O Brasil hoje paga pela mediocridade de seus atuais governantes. O espírito de subserviência que acossa esses políticos os impede de reconhecer os riscos à soberania nacional impostos ao país, ou mesmo a oportunidade de crescimento desperdiçada que avança a passos largos.
Infelizmente, esses mesmos governantes ignoraram os apontamentos feitos por outra grande pesquisadora, a italiana Mariana Manzucato – que inclusive contribuiu com o Ministério do Desenvolvimento durante o governo Dilma. Em sua principal obra, Mariana lembra que sem investimento público não há inovação tecnológica.

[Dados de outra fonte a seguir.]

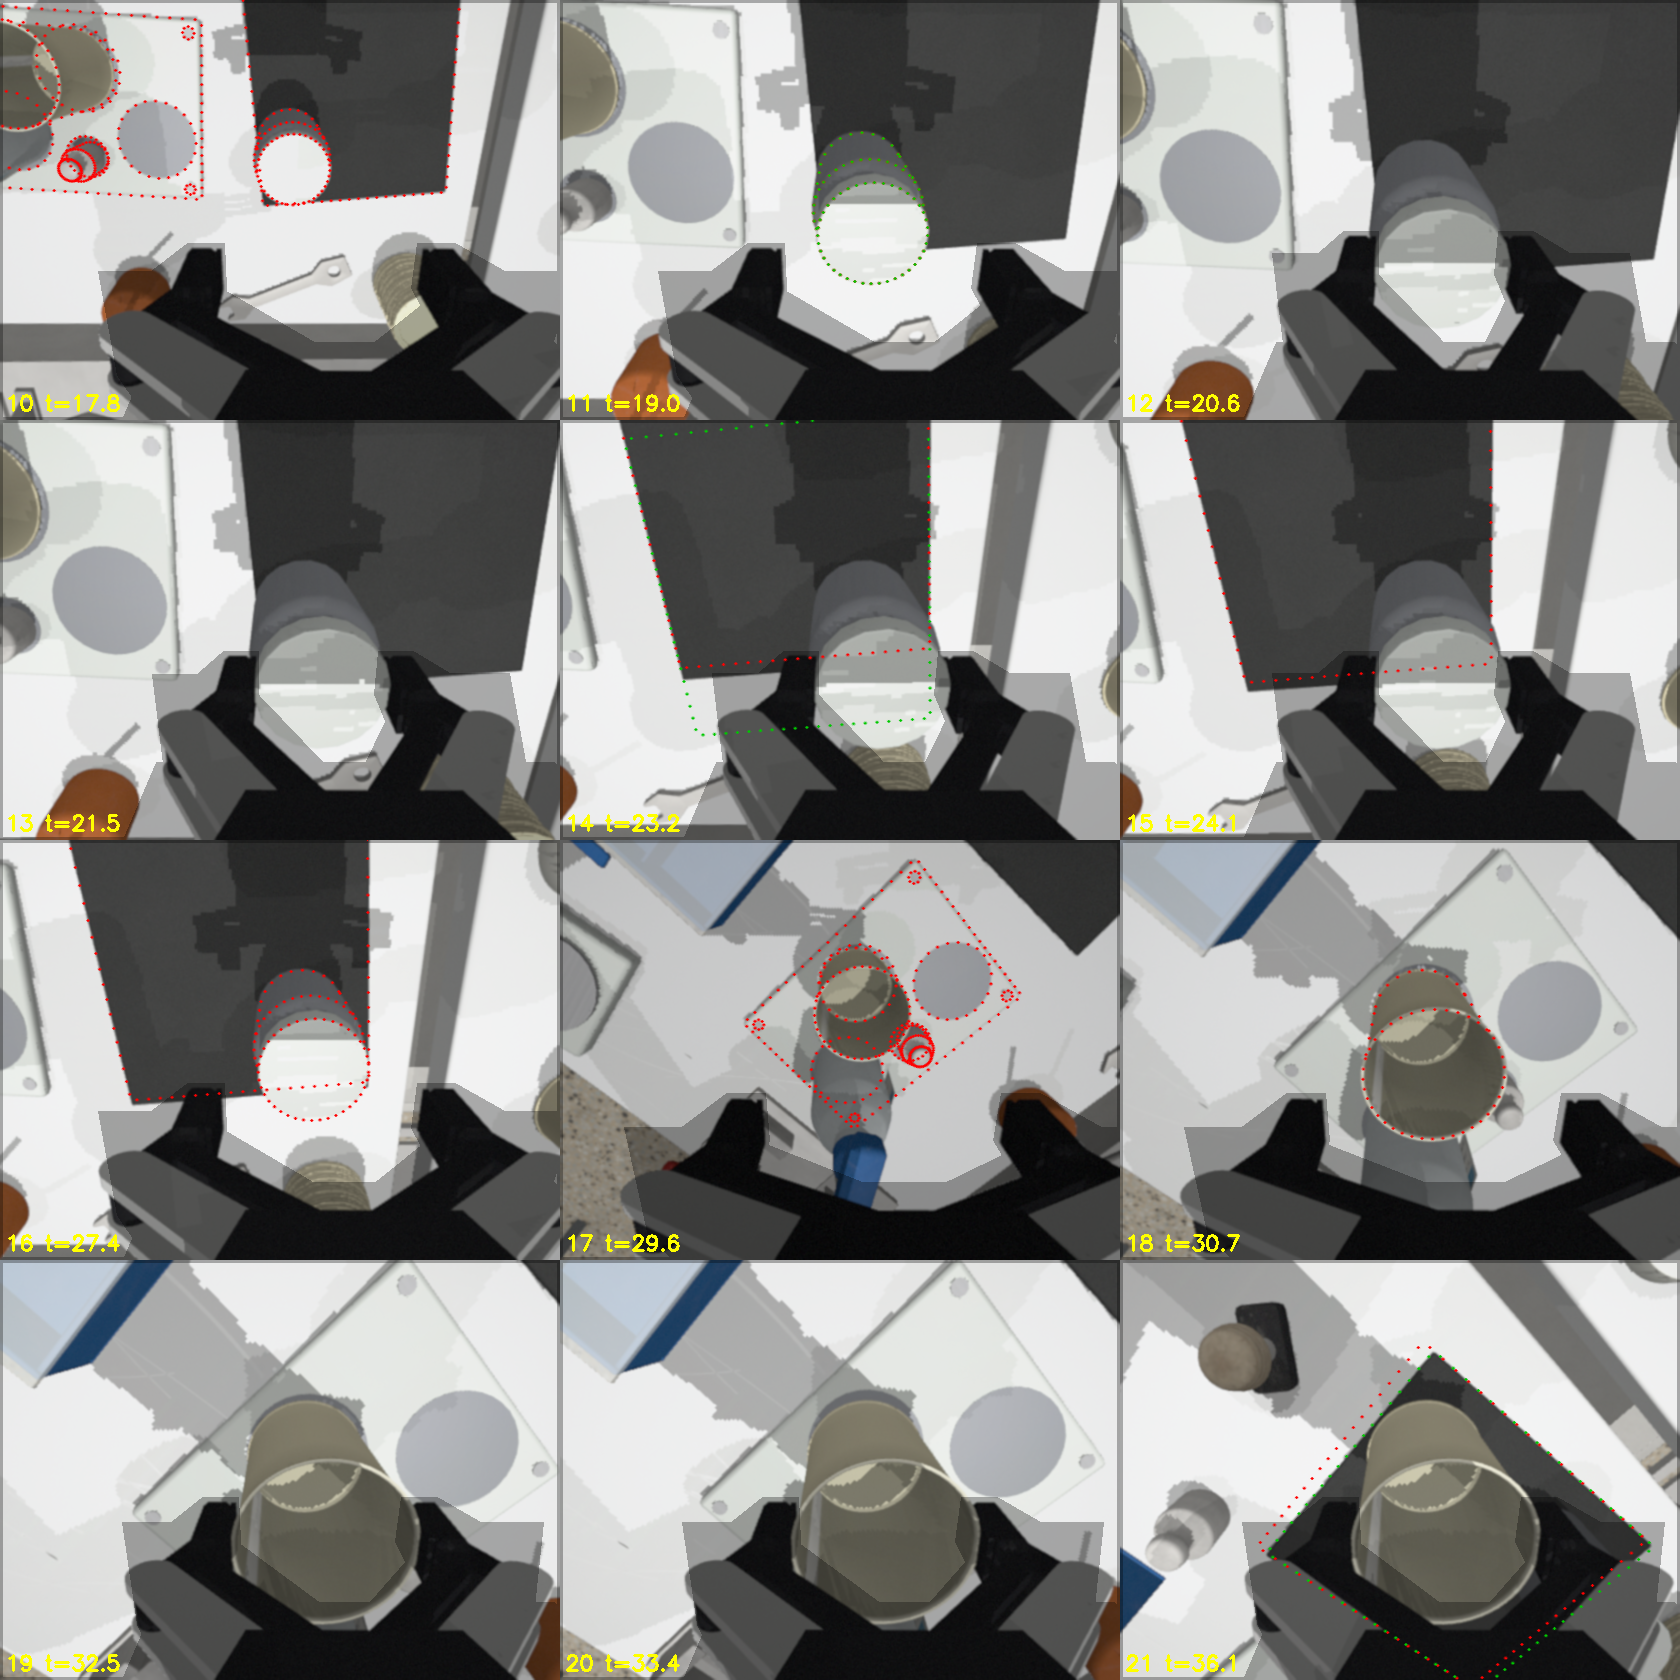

É característica do capital privado um comportamento impaciente, ansioso por resultados imediatos. Não é assim que opera a área de pesquisa e inovação. Sua prática depende de esforços continuados, muitas vezes necessitada de experimentos de tentativa e erro – até que o sucesso seja alcançado. Para tanto, o investimento feito deve ser paciente, mirando o médio e longo prazo – o que só é possível quando feito por um ator (o Estado) com espírito empreendedor.
O Brasil tem condições de assumir tal missão. Para tanto, necessita de um efetivo e valorizado sistema nacional público de universidades e institutos de pesquisa. Precisamos de investimento regular, sustentado. Até 2015, tais características iniciaram um processo de consolidação, mas que agora é interrompida.
Se isso não for revisto, se o orçamento da pesquisa e inovação não for recomposto, não nos tornaremos uma potência mundial competitiva – tal qual merecemos e tal qual outras nações já fizeram, como a Coreia do Sul.
Sem isso, permaneceremos presos não à voz iluminada do conhecimento, mas sim à fome voraz do mercado.